I really think you're onto something with this "form" thing, which makes me think of Adorno--not so much his many, extremely difficult and elusive comments on form in the Aesthetic Theory, but his take on mimesis there, and in the Culture Industry essay. Er, let's see if I can reconstruct this: art history starts when civilization puts a taboo on mimesis, so, when a shaman wearing bird feathers isn't literally a bird any more. Since then, mimesis is an archaic residue in art, a kind of silliness, imitation, play, that becomes a counterpoint to the instrumental rationalism of the administered world.

That said, art is always *failed* mimesis, since what's decisive to art is the fact that it's non-identical with reality, that's what makes it art., and that's why it contains an element of rational enlightenment. The culture industry is nothing but wall to wall mimesis, not just in its endless copying of itself, but also in the identity it encourages between the consumer and the art object.

It seems to me that, as the material conditions for the art object have been totally destroyed by the internet, which was kind of the coup de grace, after a century of the "democratization" of art and the cultural class distinctions that created an audience for the art object in the first place, the mimesis of mass culture just washed over what was left of the artistic public sphere, so that we don't really have a mode of engagement with the art work any more that isn't this totally regressive pure identification.

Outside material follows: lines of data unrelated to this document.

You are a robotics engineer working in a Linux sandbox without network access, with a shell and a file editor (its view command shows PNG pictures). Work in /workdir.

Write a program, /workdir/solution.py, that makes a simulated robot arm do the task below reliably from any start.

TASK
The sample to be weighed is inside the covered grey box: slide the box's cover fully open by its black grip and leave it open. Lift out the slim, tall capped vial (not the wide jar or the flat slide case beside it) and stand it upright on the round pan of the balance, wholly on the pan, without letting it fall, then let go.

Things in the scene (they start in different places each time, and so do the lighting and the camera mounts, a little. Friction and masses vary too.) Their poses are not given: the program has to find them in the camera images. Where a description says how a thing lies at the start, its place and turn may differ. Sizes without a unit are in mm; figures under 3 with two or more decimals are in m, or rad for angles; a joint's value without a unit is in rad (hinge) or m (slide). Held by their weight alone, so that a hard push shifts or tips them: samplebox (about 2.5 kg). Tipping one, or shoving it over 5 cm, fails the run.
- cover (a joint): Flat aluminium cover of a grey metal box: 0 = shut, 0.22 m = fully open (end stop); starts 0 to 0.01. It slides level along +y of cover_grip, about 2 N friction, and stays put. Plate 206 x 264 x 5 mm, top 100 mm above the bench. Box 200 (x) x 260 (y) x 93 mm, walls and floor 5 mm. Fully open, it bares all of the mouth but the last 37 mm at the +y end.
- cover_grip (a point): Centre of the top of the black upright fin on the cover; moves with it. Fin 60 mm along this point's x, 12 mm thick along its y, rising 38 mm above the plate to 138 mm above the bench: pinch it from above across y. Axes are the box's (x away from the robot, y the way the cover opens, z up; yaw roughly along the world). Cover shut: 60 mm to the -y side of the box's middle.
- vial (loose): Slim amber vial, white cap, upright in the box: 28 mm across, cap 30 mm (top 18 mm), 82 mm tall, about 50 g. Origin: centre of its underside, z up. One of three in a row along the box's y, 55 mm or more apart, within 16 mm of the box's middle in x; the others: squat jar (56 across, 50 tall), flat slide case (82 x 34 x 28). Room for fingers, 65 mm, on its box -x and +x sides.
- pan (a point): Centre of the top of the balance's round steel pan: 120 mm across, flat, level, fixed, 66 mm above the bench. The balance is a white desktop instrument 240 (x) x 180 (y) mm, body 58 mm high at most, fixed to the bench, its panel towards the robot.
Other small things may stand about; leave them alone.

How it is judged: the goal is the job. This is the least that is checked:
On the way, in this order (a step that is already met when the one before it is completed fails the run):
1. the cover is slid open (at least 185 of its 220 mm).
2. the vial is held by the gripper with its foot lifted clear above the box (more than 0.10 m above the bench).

That said, as a German studies dude, I feel like culture also just goes dead for decades at a time? The whole early 18th century--pretty bad time for culture in Germany! The 1820s-1840s? Just awful. the 1870s-1890s? Awful again. At some point, the material conditions are bound to change, as material conditions do, and then... we'll see, I guess. I

n any case, invoking Adorno here again, and echoing your conclusion, John, I think that precisely because artworks come out of their own interior logic that's not identical with the logic of the social world, if you want to make things, you have to start from the art work itself. It can't be deduced directly from social conditions, which means you can't lick your thumb to see which way the wind is blowing before you start. You just have to go ahead and do it.